Harry ne savait pas pourquoi il appelait sa fille un oiseau et pourquoi elle ne protestait pas. Mais parce que l'homme lui souriait, Harry se contenta de hocher la tête. Il ne comprendrait pas ce que M. Arceneaux voulait dire avant quelques années plus tard. Dans le gymnase ils dansèrent peu mais observèrent la plupart du temps les autres enfants et essayèrent de ne pas montrer qu'ils se savaient observés. Mais Harry tirait une étrange sensation de pouvoir et de liberté du fait d'être avec Estrella. Du fait de savoir qu'ils étaient observés alors qu'ils dansaient un slow sur une chanson de Sam Cooke qui parlait d'être sur un toit.
Tous les regards étaient tournés vers les deux marginaux de la classe et cela enhardissait Harry. Il raconta toute l'histoire à Estrella. Concernant tout ce que son père adoptif avait dit et fait. Il lui dit qu'il savait qu'il serait renvoyé à Mc Laran maintenant et que c'était ce qu'il voulait. Le visage d'Estrella devint sérieux puis furieux. Elle lança un regard à Harry qui le blessa. Tout à coup il vit la peine, la colère et surtout la déception.
- Quoi ?
- Tu t'es servie de moi Harry
- Quoi ?
- Tu t'es servie de moi pour retourner là- bas. Tu ne comprends pas ce que ça signifie ? Comme c'est idiot de ta part ? Je suis une personne, pas une…
- Idiot ? Non, je voulais juste…
- Les gens comme ton père adoptif ne sont pas les pires. On les voit venir des kilomètres à la ronde. Mon père dit que ce sont les ignorants qui font le plus de mal.

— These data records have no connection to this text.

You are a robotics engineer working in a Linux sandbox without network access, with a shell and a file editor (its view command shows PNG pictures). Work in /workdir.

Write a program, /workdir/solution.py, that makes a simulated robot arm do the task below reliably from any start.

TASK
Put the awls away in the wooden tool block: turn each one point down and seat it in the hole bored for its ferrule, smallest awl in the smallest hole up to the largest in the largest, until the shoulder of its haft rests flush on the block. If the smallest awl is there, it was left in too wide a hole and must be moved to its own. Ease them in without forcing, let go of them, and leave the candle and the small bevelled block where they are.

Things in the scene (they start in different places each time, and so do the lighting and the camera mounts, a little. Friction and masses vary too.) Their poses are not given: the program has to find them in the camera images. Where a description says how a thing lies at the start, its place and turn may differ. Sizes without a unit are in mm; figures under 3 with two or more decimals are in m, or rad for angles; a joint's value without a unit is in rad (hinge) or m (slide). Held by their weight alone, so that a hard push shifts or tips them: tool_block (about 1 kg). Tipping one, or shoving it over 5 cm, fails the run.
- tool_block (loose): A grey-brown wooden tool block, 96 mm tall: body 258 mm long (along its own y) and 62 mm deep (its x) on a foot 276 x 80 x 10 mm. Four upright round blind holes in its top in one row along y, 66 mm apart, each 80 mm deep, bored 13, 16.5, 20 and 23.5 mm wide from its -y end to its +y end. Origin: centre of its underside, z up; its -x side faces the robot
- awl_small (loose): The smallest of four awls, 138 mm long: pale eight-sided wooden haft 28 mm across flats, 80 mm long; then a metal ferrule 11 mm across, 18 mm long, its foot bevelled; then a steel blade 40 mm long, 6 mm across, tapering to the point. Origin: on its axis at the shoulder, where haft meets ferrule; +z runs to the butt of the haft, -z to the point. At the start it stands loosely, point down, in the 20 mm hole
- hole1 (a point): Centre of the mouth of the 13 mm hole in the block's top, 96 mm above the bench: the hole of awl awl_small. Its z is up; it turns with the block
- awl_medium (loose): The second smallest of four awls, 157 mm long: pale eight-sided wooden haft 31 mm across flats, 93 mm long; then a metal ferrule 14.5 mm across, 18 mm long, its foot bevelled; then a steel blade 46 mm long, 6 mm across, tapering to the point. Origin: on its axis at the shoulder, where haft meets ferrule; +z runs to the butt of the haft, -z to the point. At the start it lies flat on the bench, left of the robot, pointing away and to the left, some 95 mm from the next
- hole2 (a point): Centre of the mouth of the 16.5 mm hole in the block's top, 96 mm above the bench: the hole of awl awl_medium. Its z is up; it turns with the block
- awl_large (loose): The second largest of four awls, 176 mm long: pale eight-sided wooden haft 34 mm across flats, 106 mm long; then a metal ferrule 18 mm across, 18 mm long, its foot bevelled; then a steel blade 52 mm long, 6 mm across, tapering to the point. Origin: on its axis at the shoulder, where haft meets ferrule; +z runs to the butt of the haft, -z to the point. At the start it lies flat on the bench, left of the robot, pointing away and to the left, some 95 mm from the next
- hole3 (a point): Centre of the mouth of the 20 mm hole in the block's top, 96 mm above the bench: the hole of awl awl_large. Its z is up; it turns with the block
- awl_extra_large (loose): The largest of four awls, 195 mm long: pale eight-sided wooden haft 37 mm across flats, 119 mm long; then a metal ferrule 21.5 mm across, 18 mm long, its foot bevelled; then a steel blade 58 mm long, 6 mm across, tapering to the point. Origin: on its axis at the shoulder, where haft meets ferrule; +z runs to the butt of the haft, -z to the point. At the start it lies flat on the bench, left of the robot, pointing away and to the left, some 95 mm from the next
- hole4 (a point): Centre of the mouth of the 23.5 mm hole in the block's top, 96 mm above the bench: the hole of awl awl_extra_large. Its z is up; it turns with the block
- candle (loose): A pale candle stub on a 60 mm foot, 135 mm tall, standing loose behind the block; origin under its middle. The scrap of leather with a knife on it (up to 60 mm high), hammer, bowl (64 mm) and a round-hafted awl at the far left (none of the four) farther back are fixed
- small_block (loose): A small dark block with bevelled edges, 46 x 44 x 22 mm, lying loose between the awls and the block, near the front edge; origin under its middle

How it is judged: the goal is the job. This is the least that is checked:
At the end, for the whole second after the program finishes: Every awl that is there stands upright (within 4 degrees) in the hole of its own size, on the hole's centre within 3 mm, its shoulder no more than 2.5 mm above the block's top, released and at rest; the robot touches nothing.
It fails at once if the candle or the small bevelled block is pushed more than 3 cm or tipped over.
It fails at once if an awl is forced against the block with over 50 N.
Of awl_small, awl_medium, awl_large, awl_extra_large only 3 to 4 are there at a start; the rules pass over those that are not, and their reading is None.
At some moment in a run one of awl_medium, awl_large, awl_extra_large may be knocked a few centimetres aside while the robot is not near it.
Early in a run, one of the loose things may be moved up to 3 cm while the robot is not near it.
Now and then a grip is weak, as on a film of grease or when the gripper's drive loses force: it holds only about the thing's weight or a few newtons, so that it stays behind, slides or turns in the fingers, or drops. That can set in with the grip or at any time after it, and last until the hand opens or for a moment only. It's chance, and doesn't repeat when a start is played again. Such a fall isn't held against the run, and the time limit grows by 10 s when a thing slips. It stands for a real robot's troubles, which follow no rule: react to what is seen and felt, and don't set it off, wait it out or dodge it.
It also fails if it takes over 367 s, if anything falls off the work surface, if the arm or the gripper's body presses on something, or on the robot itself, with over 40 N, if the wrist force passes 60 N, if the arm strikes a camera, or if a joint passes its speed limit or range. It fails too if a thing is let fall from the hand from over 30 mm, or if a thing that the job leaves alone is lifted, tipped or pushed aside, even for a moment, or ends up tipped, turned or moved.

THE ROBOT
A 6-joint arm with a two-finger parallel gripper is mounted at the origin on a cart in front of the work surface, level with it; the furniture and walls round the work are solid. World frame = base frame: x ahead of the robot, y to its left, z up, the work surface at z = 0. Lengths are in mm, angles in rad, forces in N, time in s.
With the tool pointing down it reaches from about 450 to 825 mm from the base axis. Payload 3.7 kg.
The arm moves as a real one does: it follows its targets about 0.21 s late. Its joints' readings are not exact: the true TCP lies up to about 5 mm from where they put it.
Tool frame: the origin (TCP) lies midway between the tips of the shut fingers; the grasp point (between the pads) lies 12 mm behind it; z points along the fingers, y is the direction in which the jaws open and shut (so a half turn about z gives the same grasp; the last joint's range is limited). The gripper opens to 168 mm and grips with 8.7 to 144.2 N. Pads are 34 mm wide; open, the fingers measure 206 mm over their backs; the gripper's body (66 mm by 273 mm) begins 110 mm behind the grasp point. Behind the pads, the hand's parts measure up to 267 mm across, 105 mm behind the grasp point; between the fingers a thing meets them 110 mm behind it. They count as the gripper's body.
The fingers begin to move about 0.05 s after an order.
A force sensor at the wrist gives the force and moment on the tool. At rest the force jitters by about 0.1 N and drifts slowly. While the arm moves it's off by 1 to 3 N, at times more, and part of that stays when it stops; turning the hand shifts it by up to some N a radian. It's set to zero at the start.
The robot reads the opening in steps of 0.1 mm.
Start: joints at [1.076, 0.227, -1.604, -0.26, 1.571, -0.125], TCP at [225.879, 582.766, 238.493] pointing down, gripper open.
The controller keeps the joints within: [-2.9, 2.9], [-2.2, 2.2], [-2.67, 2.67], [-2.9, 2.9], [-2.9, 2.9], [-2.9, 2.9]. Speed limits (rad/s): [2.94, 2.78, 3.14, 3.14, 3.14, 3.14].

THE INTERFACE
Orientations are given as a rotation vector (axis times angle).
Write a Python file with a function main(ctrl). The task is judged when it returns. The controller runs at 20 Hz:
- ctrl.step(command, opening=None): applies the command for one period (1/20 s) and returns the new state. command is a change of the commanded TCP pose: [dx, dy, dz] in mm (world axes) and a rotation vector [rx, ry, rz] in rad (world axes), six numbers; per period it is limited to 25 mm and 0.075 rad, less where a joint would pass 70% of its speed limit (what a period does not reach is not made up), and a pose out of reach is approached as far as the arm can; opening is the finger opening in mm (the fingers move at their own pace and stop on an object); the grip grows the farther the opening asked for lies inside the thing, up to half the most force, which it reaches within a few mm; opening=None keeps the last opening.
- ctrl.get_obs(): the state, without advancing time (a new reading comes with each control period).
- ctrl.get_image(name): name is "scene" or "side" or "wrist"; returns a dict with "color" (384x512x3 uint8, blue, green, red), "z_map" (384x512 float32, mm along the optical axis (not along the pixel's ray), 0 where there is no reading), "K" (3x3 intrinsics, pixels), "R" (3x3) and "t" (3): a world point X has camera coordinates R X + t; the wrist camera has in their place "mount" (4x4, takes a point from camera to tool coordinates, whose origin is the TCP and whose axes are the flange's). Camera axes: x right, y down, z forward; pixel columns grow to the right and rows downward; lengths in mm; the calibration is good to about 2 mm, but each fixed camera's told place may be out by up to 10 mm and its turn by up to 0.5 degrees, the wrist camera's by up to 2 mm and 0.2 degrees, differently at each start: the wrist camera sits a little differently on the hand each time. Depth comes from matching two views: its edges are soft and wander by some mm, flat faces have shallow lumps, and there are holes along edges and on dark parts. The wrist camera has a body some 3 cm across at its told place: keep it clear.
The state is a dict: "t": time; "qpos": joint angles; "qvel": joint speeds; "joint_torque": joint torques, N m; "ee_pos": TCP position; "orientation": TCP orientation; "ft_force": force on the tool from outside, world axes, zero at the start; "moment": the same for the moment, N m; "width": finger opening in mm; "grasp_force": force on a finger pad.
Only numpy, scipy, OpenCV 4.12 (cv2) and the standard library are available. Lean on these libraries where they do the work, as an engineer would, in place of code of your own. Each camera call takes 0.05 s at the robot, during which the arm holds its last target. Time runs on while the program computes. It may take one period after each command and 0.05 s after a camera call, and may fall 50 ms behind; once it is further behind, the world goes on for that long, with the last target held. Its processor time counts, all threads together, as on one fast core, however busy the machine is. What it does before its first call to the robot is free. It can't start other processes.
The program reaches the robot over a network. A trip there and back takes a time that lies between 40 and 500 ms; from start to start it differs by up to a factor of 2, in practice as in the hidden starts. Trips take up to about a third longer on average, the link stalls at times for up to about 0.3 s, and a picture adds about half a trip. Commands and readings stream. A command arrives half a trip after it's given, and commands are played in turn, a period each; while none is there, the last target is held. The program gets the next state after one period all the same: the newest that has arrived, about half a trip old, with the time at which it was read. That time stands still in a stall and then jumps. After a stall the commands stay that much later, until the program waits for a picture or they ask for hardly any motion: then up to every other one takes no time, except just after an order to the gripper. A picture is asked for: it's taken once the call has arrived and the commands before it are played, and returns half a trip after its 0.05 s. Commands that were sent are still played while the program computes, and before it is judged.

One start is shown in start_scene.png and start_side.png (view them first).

Elle le laissa là, sans voix et sortit du gymnase. Son père attendait dans la voiture sur le parking. L'école était si loin de leur domicile que cela ne valait pas le coup de refaire tout le trajet aller et retour jusqu'à chez lui.
Harry suivit Estrella dehors. Il pouvait entendre le même genre de musique venir de la voiture de son père à mesure qu'il s'approchait. Estrella était assise devant, de l'autre côté de la voiture où Harry se trouvait et regardait dehors par la fenêtre. Son père regarda Harry alors qu'il arrivait.
- Fiston, tu as été impertinent avec ma fille ?
- Non monsieur
- Eh bien je dois te donner de l'argent pour le taxi parce qu'elle ne veut plus de toi dans la voiture.

Harry regarda Estrella par-dessus l'épaule de son père. Elle lui jeta un coup d'œil en retour, lui lança le même regard à nouveau et détourna la tête vers la fenêtre.
- Ça va, dit-il . Je peux marcher, ce n'est pas loin.
- T'es sûr. C'est ma responsabilité de veiller à ce que tu rentres bien chez toi maintenant.
- Je suis sûr. Je veux marcher.

Après leur départ Harry se rappela qu'il portait la chemise de M. Arceneaux et se demanda comment il allait pouvoir la lui rendre.
Il rentra à la maison une heure plus tard et trouva Ed Foster qui l'attendait dans le salon. Les vêtements d'Harry et quelques unes de ses affaires, incluant un poster enroulé d'une peinture de Hieronymus Bosch que sa mère lui avait donné, l'attendaient dans deux cartons de bananes.
- Viens, garçon, dit Ed. On s'en va ce soir.

Harry n'eut jamais l'occasion de dire au revoir à Eileen Foster. Et jamais plus il ne revit Estrella Arceneaux."